The Crabbe study emphasizes the critical importance of having psychologists and other behavioral experts involved in the design and implementation of genetic mutation studies, says Donald Pfaff, PhD, of Rockefeller University.
"If behavioral assays are not done correctly, the variability of your results can be enormous," he says. "Psycho- logists are critical to this work's success because they understand the complexity of behavior and they know how to develop methods to deal with that variability."
Slews of prime university research positions are just waiting for properly trained psychologists.
Graduate students and postdocs at a handful of labs are getting trained to study behavior in mice with one of several types of genetic mutations. Some of the mice have an extra gene added from another species; others have a specific gene "knocked out" so that it's nonfunctional; and others have general mutations to a certain area of their DNA.
And because there's a shortage of behavioral expertise in this area, many are writing their own tickets into some of the best research jobs in the country.

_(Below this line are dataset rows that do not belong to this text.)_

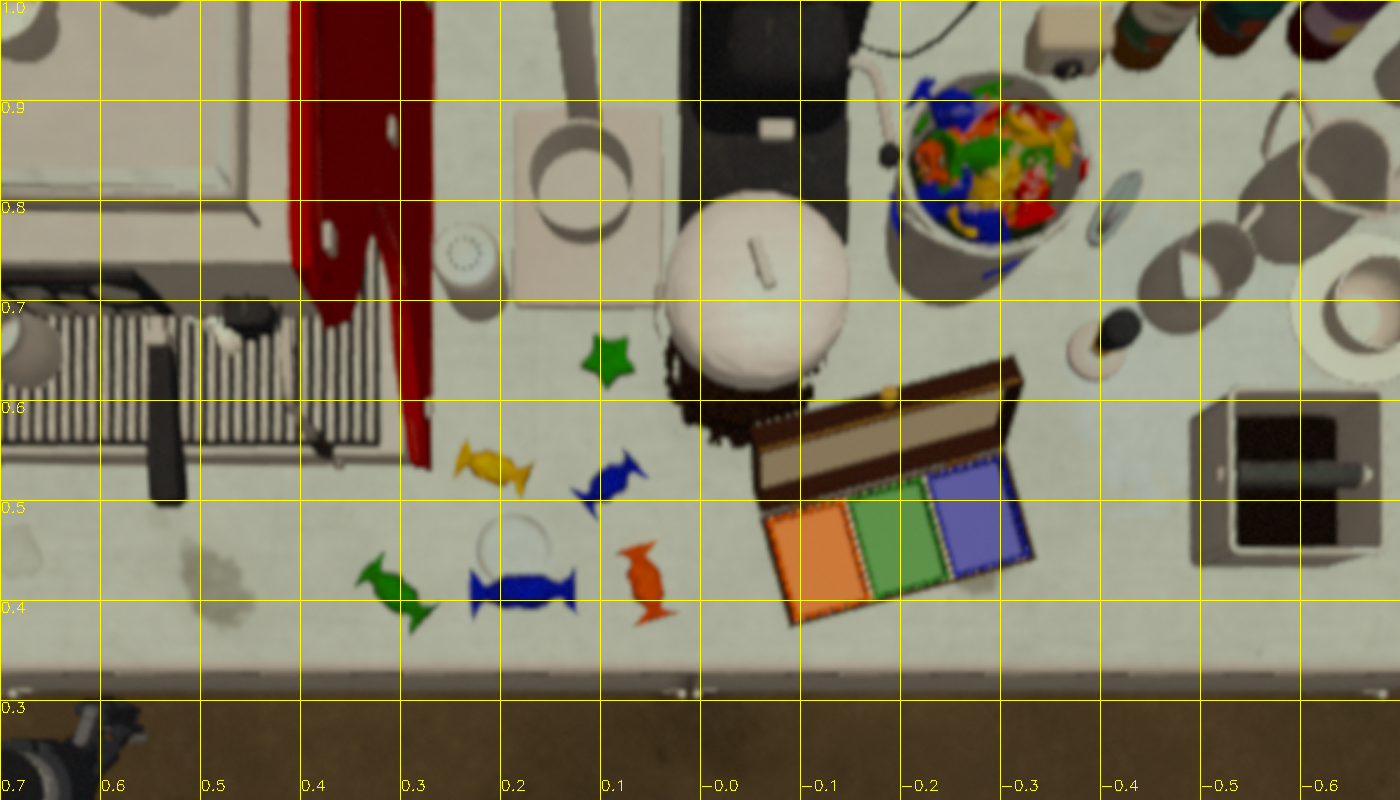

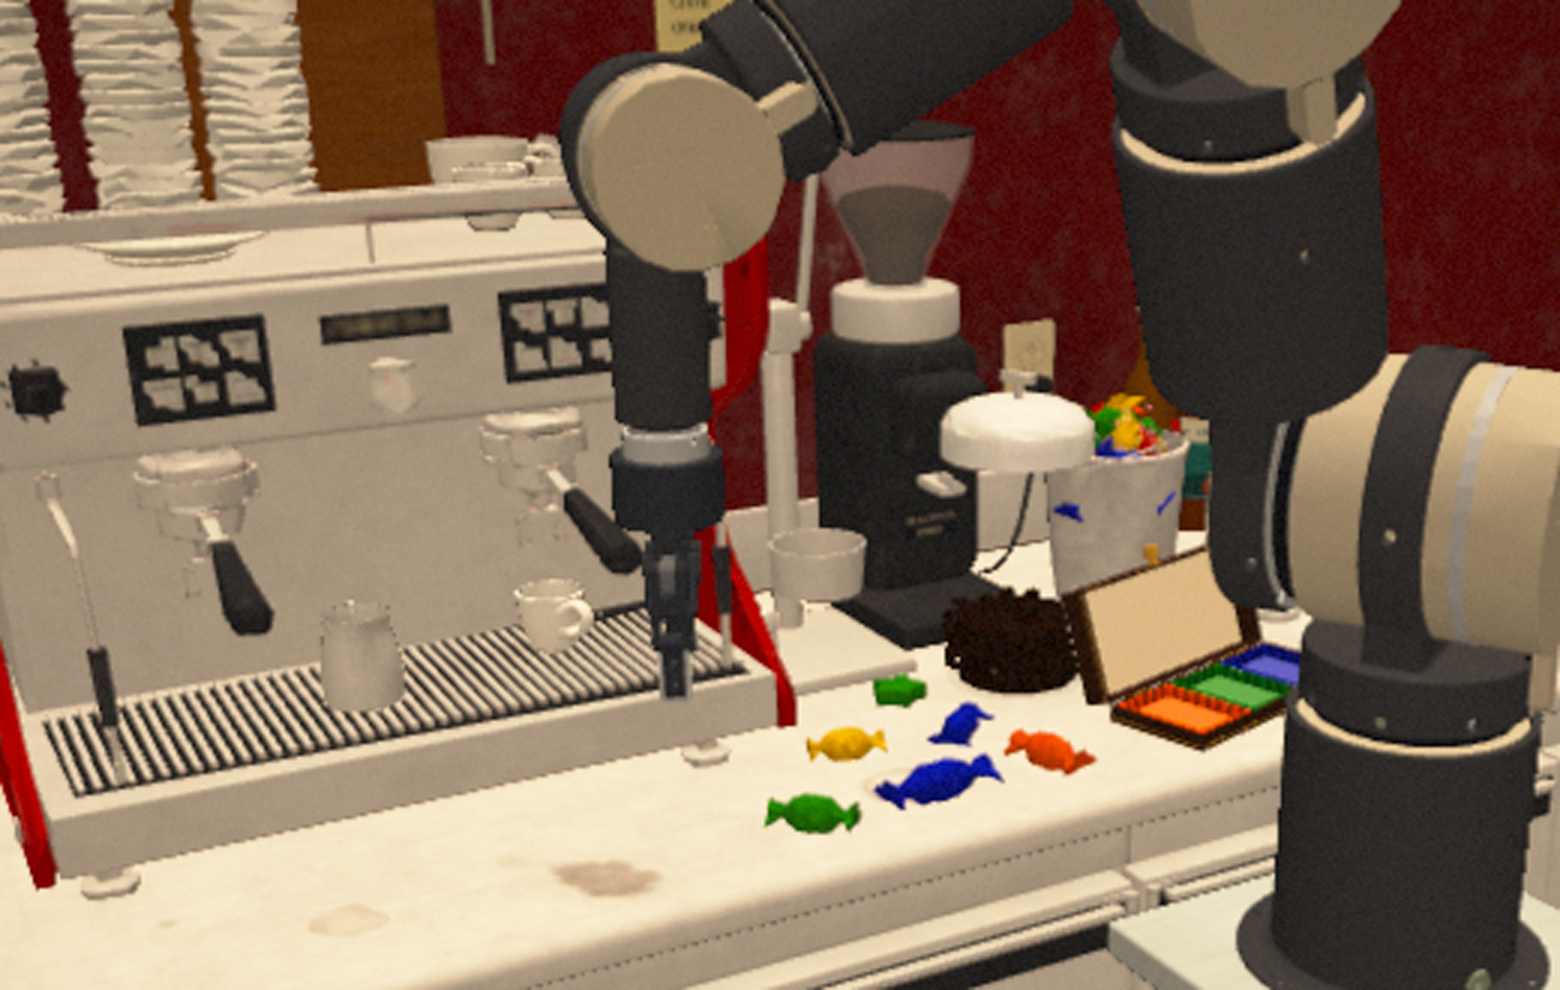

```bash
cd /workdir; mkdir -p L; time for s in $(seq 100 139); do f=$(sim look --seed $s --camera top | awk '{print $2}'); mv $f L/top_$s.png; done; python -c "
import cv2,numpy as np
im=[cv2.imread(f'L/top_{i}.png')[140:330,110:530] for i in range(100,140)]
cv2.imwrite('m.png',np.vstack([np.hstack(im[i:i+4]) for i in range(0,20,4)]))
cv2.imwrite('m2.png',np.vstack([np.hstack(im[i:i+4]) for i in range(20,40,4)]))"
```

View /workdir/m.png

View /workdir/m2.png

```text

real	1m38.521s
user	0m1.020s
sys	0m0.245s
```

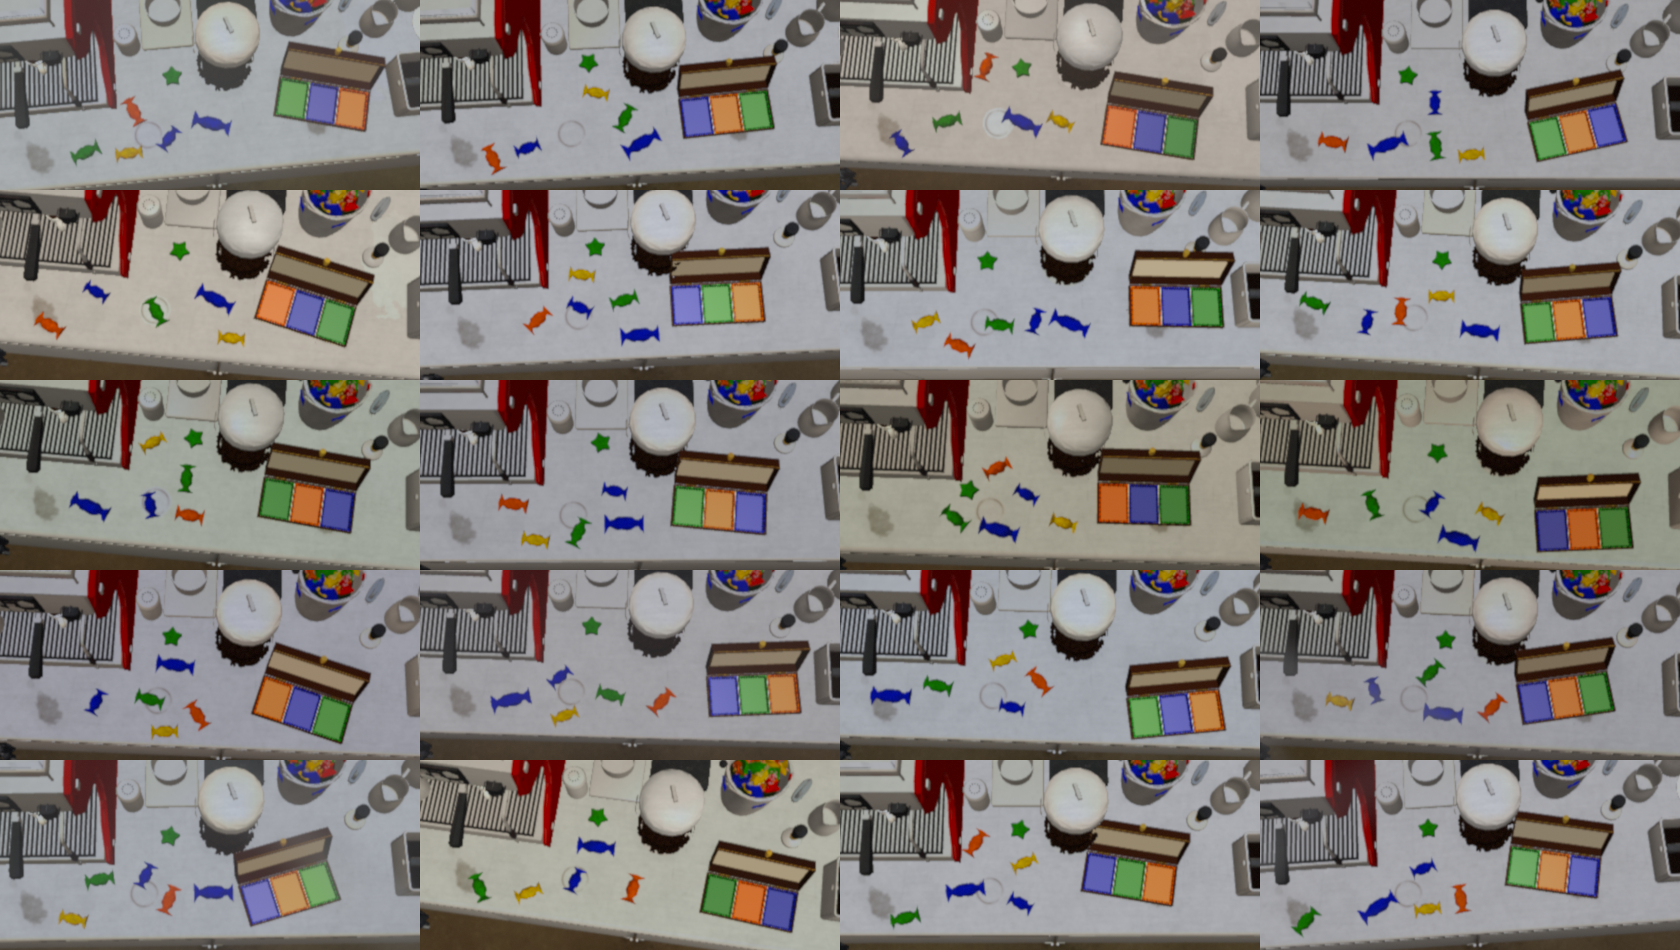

The job of psychologists in these positions, among other things, is to analyze the mice for behavioral changes that might be caused by the gene mutation. If they find a gene that appears to affect some aspect of behavior, the knowledge they glean could help them and their collaborators begin to understand behaviors and traits, such as aggression, mating and anxiety, from molecules on up.
These techniques are proving so powerful, and are receiving so much funding and attention, that research universities and medical schools are ramping up efforts to build mouse- specific behavior laboratories. But they're finding a shortage of behavioral experts to work with the molecular and cellular biologists who create the genetic mouse mutants.
"There are not as many behavioral experts in the field as are needed," says Jacqueline Crawley, PhD, chief of the National Institute of Mental Health's (NIMH) behavioral neuropharmacology intramural lab, which conducts these types of studies.
"There needs to be more training at the graduate student and postdoctoral level in mouse behavioral tasks," she says. "My postdocs are in high demand right now. Not only is it a fascinating set of skills to acquire, but it will increase your job prospects."
Where do people go to get the training they need to work with these genetic mouse models?
Anyone trained in a psychology or behavioral neuroscience program to do experimental work with rats is most of the way there, says Crawley.
"Once you're trained in conducting rat behavioral tasks, it doesn't take too much more training," she says. "The mouse is not that different from the rat, but it is advisable to spend time in a real expert lab because there are several critical differences."
There are a handful of such "expert" labs that study behavior in genetically mutated mice, including Crawley's, Randy Nelson's at Johns Hopkins University, Donald Pfaff's at Rockefeller University and Lisa Gold's at Scripps Research Institute.
The National Institutes of Health has training grants available for students who want experience studying mouse behavior, says NIMH Director Steven Hyman, MD. "People should contact NIMH to find out about training grants," he says, adding that researchers should expect to see more targeted program announcements this fiscal year.
To get the best experience, it's important to find a lab with experts in both behavior and genetics, says Pfaff, who studies instinctive behaviors, such as mating. The best researchers are the ones who can speak the language of brain, behavior and genes, he says.
"Labs are really going after recent grads in behavioral neuroscience--what we once called physiological psychology," says John Crabbe, PhD, who runs a behavioral genetics lab at Oregon Health Sciences University. "Molecularly oriented groups are creating genetically engineered animals right and left and their next question is 'What have I done?' So they're looking to add well-trained postdocs with behavioral expertise. There are a lot of jobs out there."